ISIS is not holding back in demonstrating its terror prowess in Afghanistan. Indeed, the group has claimed Monday’s twin attacks in Kabul that left some 25 dead. That this included 10 journalists prompted Reporters Without Borders (RSF) to term it the worst strike against the media since the fall of the Taliban back in 2001. This, in turn, has led to observations that militants are hitting democracy itself.
Be that as it may, there is no denying the fact that the bombings occurred near the National Directorate of Security (NDS) — Afghanistan’s premier intelligence agency — as well as NATO headquarters and the US Embassy. In fact, a blast in Kandahar on the same day, bringing the total of fatalities to 50, targeted an Alliance convoy. And though no group claimed responsibility for this, the message appears clear: it is not democracy that is under fire but the US military occupation.
This has inevitably shifted the focus yet again to Pakistan. Certain American experts have come out and accused this country of using its proxies to hit Kabul. Their argument goes something like this: there is no ISIS across the western border. There are just rebranded groups such as the Tehreek-e-Taliban (TTP) and Lashkar-e-Jhangvi (LeJ).
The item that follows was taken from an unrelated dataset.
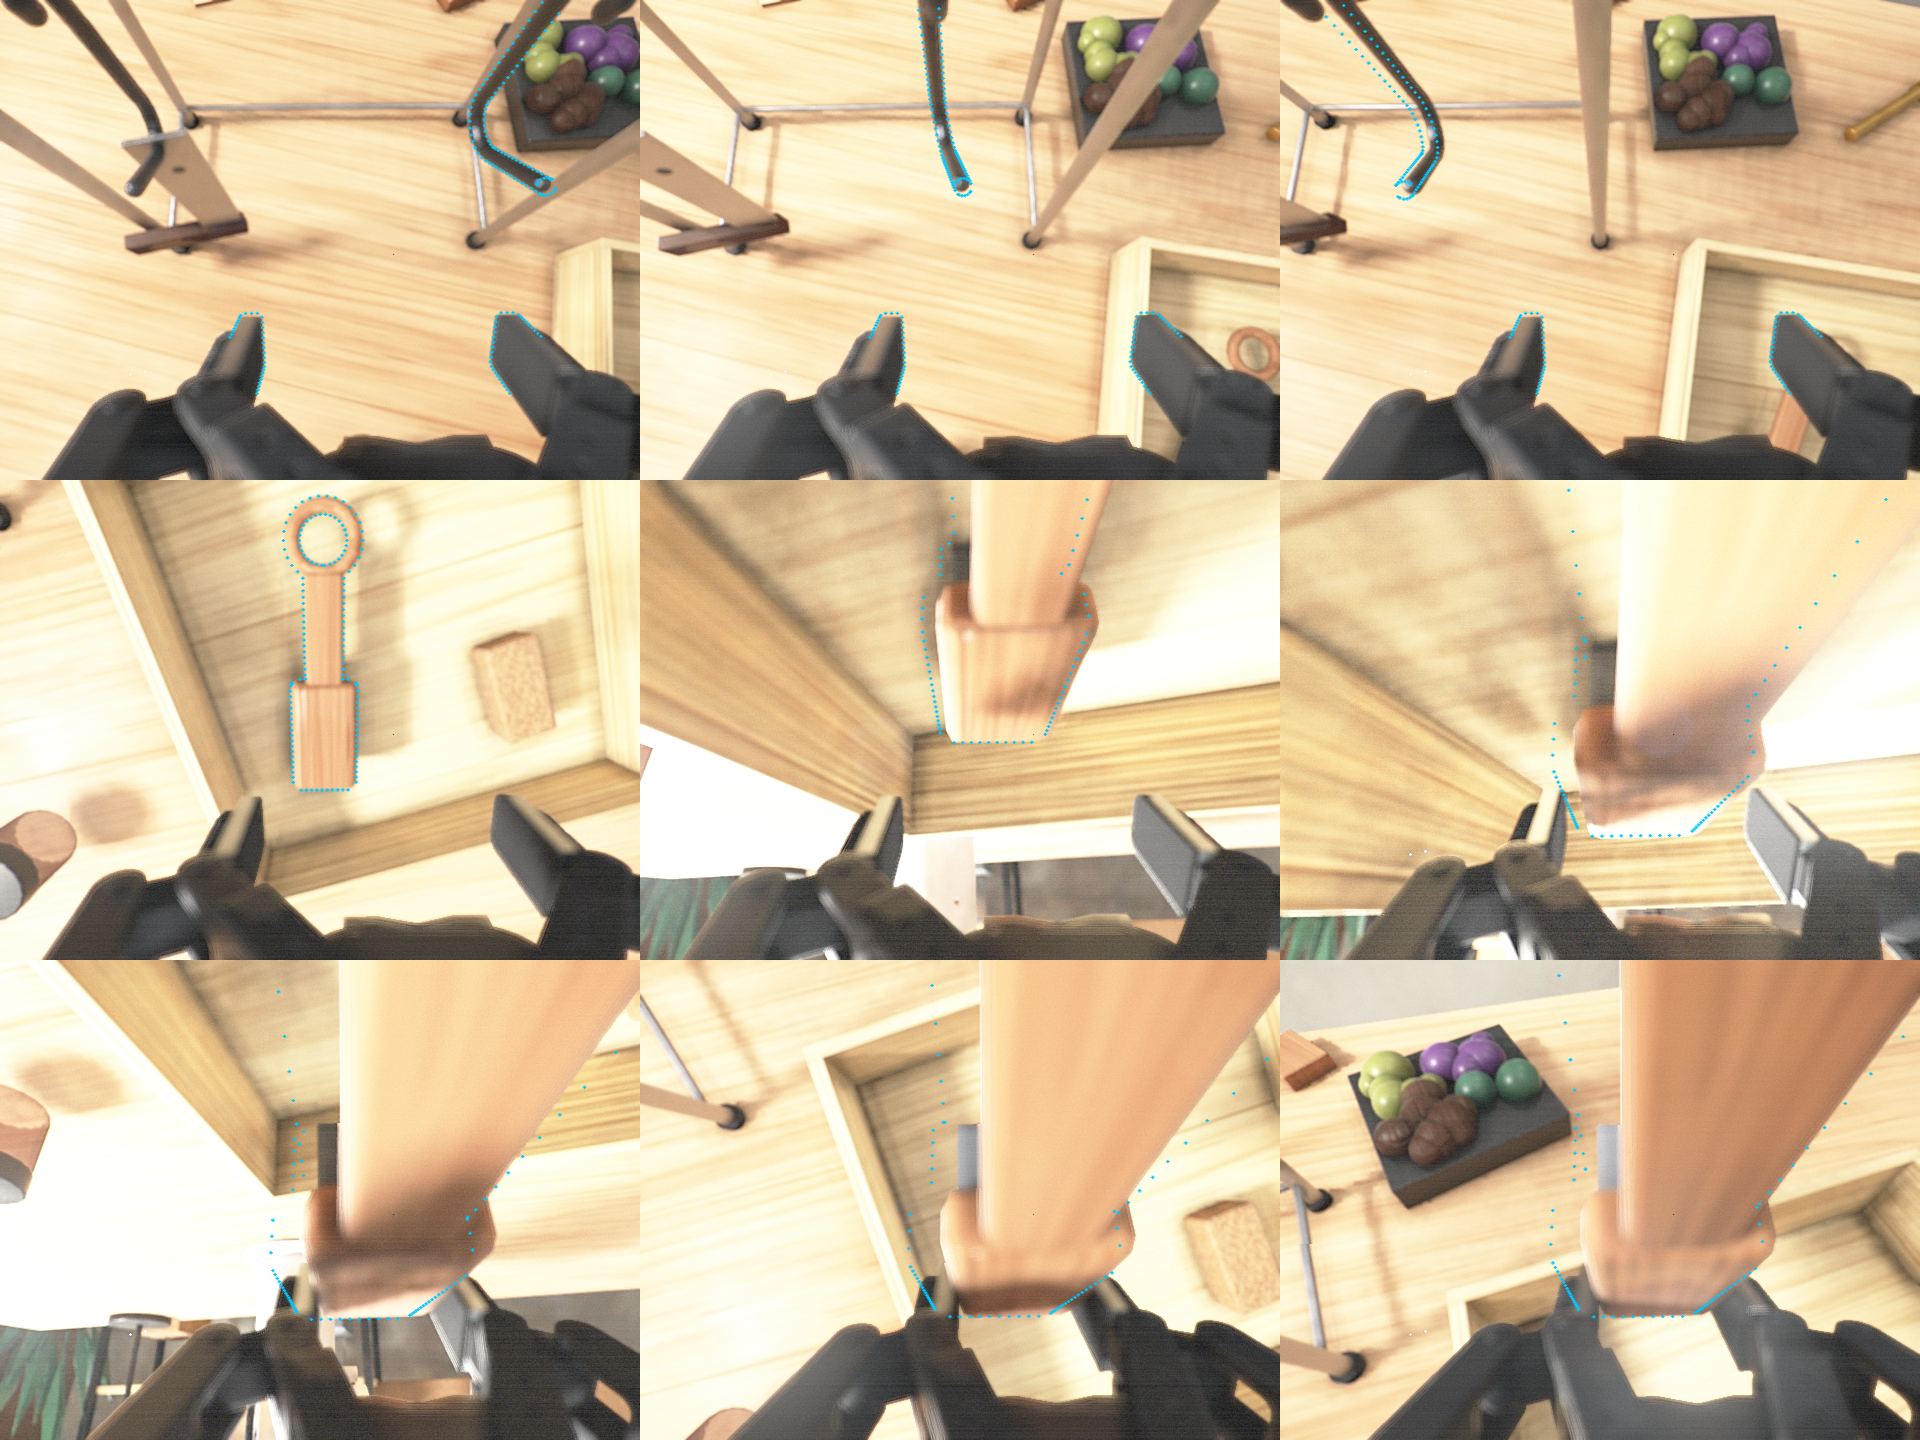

Yet both these ‘proxies’ routinely target the Pakistani state. The TTP was behind the brutal Army Public School (APS) massacre in Peshawar back in 2014. Some two years later a faction of the rabid anti-Shia LeJ joined hands with ISIS to target a police academy in Quetta; leaving 63 dead. Then there is the Jamaat-ul-Ahrar splinter group that temporarily broke away from the TTP in 2014 to pledge spiritual allegiance to ISIS. The point is that while there may well be overlaps, there are no absolutes when it comes to clear-cut demarcations. And as far as the TTP goes, Islamabad has long complained of its finding safe-haven in Afghanistan.